The Senate legislation “doesn’t fix the real problem” with the food safety system and may drive up food prices by $300 million to $400 million as companies pass compliance costs onto consumers, said Senator Tom Coburn, an Oklahoma Republican who opposed the measure.
The Senate rejected, in a 62-36 vote, an alternative food- safety proposal by Coburn that would have required FDA technology upgrades and more coordination between that agency and the Department of Agriculture.
“The problem with food safety is that the agencies don’t do what they’re supposed to be doing now,” Coburn said in today’s debate. “They don’t need more regulation; they need less.”
Prevention Strategies
Food-industry and consumer groups urged the House to pass the Senate measure quickly.

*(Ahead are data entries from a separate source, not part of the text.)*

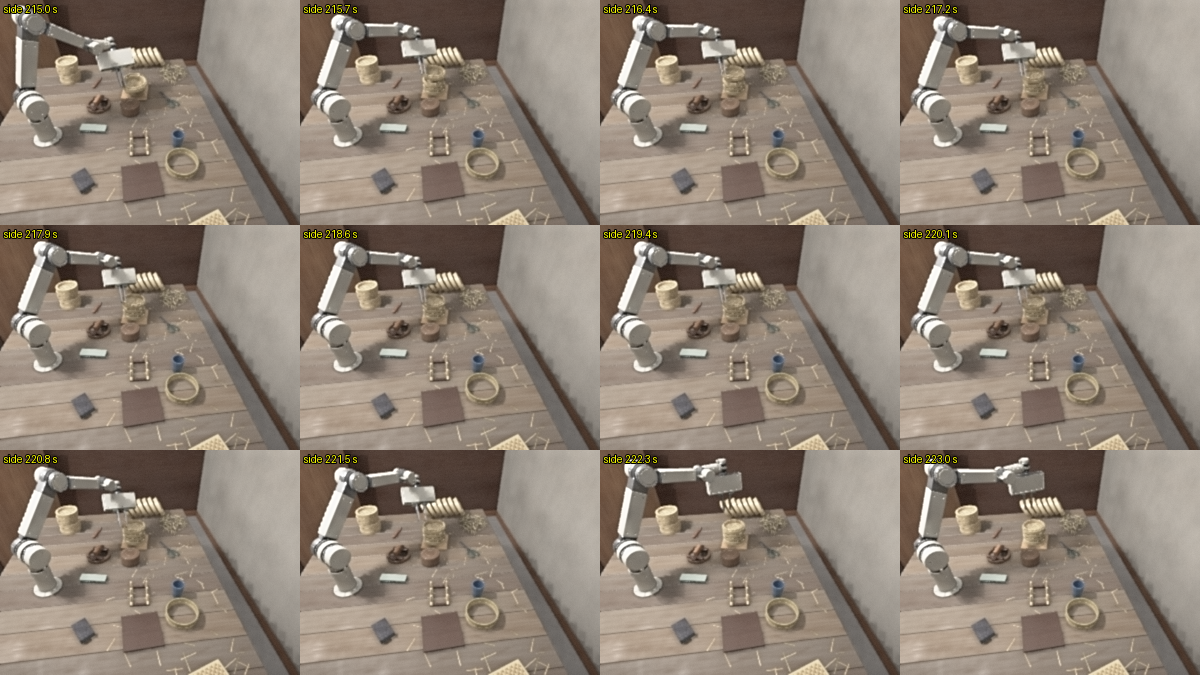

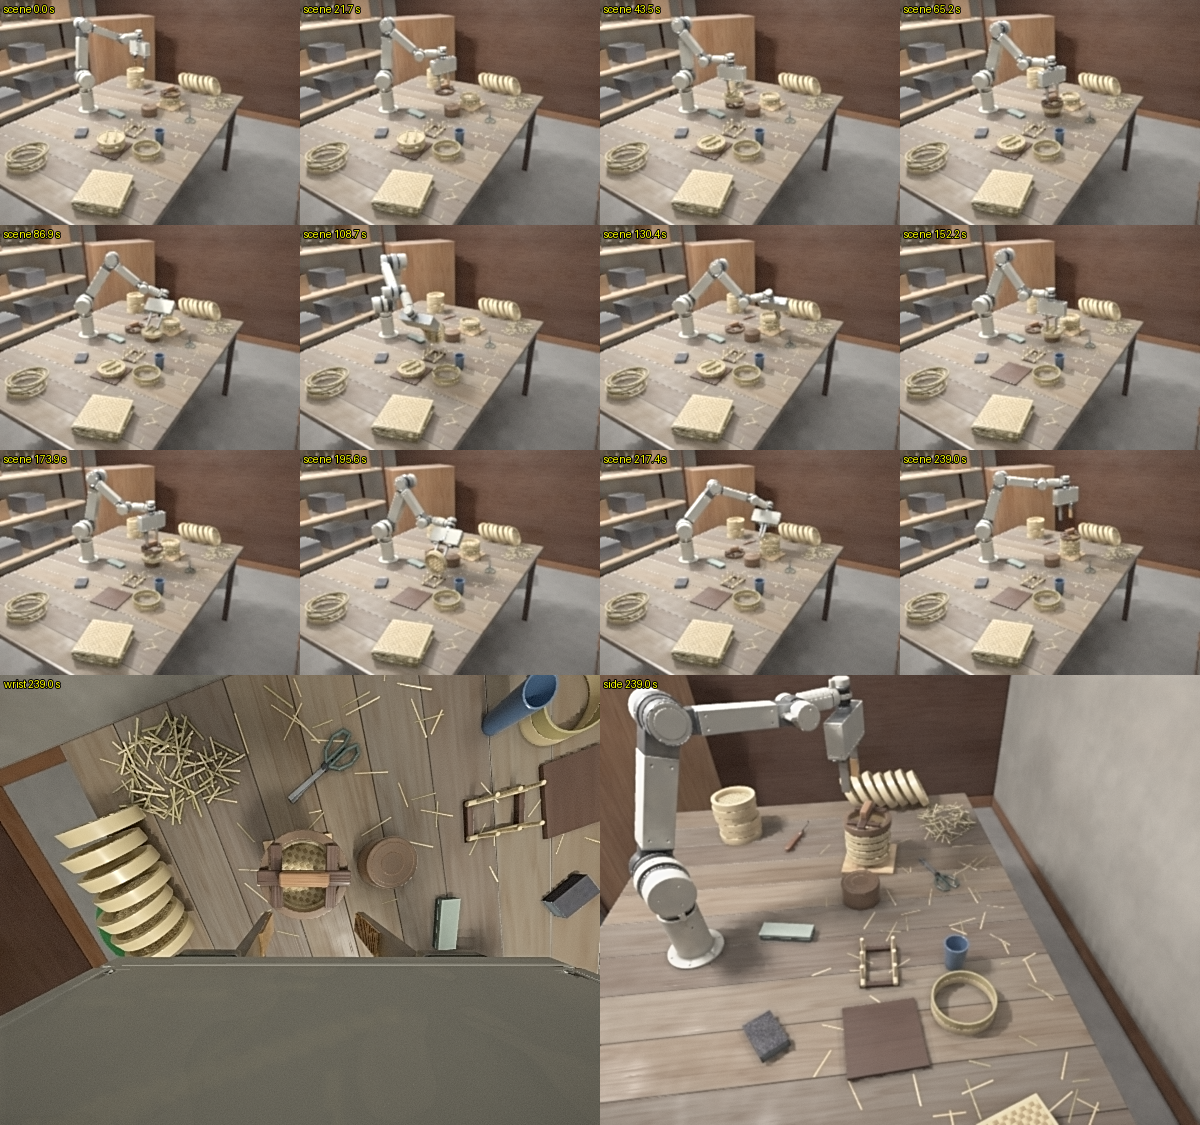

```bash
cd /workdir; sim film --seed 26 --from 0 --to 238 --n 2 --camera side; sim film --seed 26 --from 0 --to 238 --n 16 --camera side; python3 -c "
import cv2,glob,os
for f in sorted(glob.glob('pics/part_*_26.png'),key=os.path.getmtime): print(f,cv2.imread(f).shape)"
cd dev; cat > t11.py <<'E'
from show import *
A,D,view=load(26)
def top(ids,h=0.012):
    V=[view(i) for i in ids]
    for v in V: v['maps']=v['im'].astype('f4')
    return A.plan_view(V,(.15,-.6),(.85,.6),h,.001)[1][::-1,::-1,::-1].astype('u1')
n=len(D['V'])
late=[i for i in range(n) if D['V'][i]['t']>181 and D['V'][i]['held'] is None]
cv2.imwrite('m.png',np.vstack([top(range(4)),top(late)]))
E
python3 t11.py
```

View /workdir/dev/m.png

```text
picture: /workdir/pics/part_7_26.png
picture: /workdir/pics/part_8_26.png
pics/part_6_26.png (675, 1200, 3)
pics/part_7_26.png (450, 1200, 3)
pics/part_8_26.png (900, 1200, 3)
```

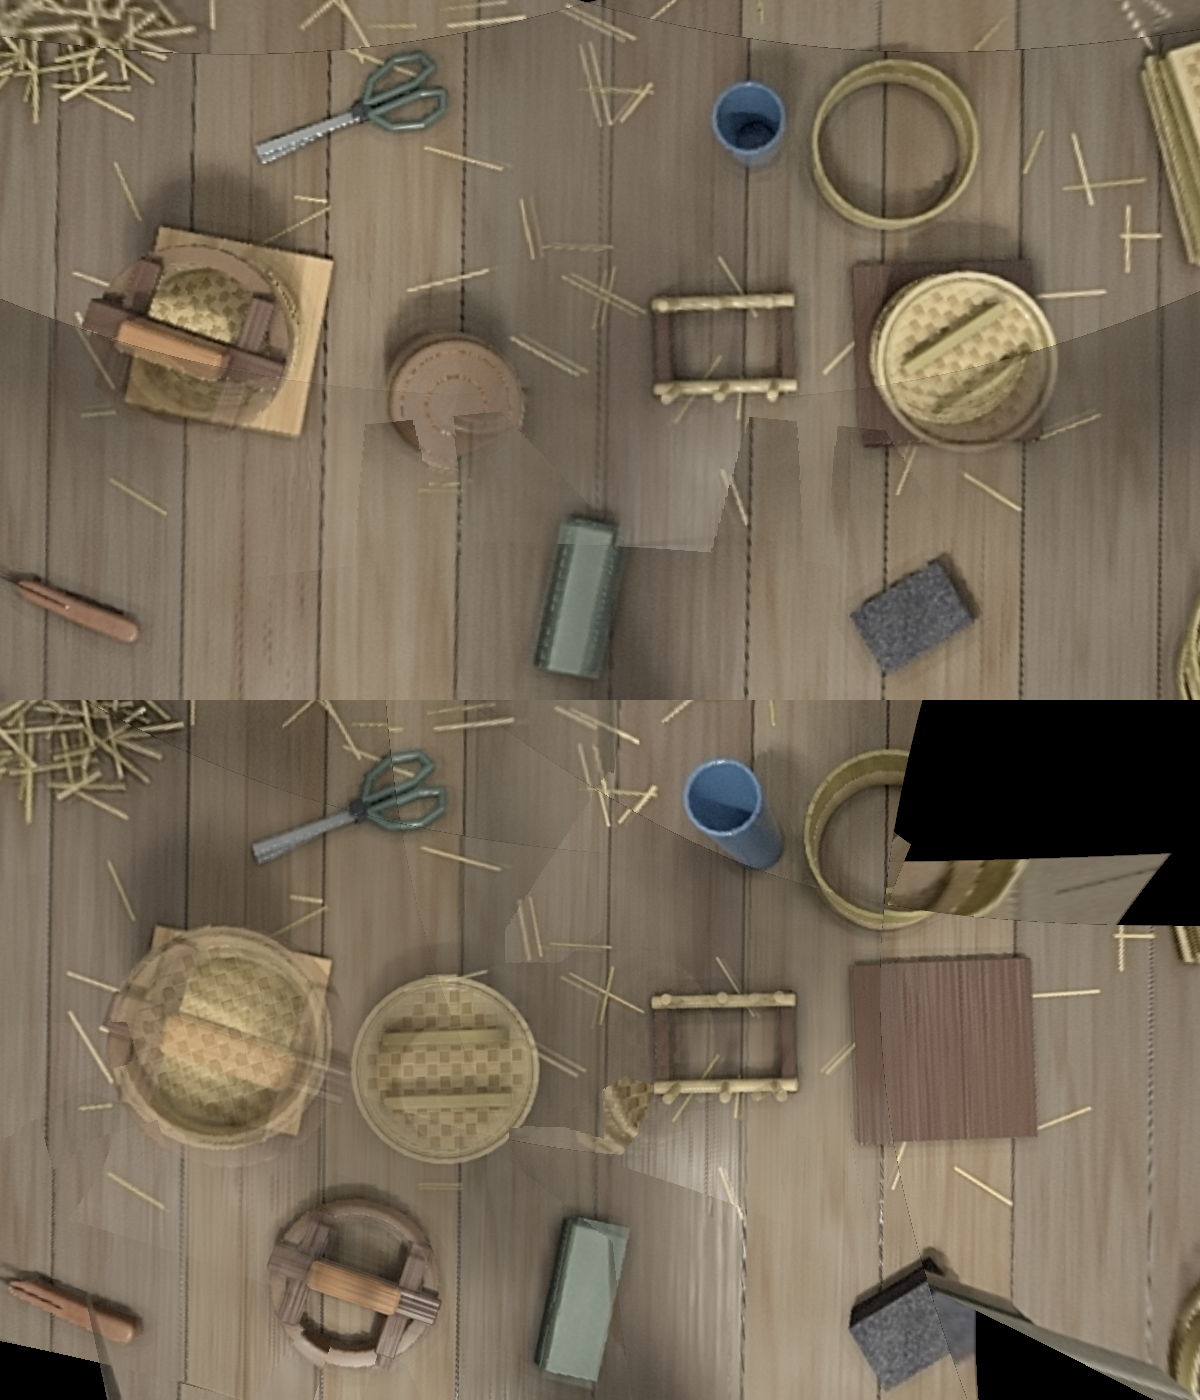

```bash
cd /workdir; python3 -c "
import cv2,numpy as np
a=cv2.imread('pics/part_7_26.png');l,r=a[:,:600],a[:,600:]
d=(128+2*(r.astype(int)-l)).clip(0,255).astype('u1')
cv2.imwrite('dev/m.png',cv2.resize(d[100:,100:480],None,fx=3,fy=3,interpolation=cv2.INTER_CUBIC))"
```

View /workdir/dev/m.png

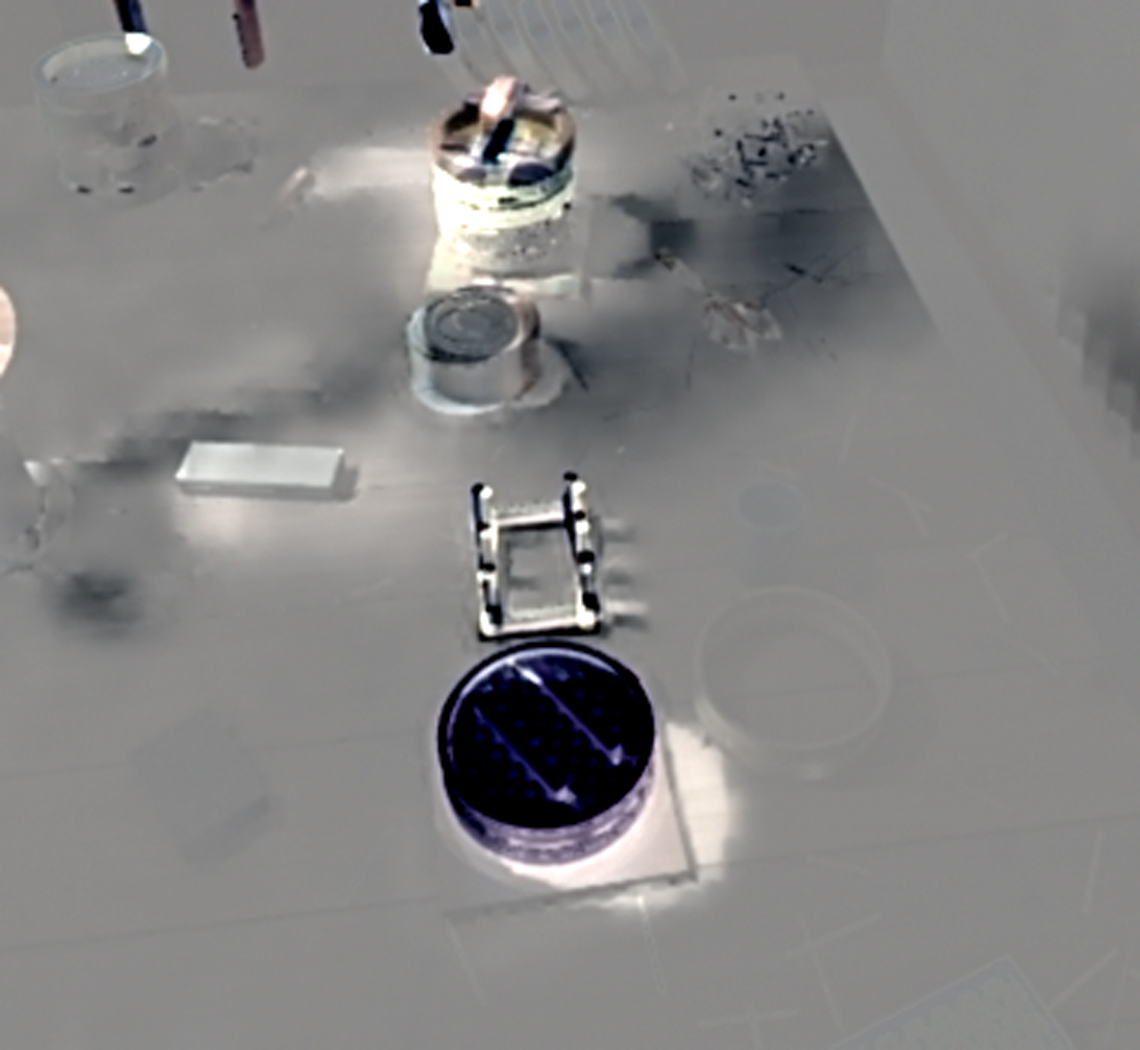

“This landmark legislation provides FDA with the resources and authorities the agency needs to help strengthen our nation’s food safety system by making prevention the focus of our food- safety strategies,” Pamela Bailey, president of the Grocery Manufacturers Association in Washington, said in a statement. Nestle SA of Vevey, Switzerland, and Northfield, Illinois-basedKraft Foods Inc., the world’s two biggest food companies, are among the more than 300 members in the group.
Senate passage of the bill “represents a major milestone for food-safety reform,” Jean Halloran, director of food policy initiatives at the nonprofit Consumers Union in Yonkers, New York, said in an e-mail.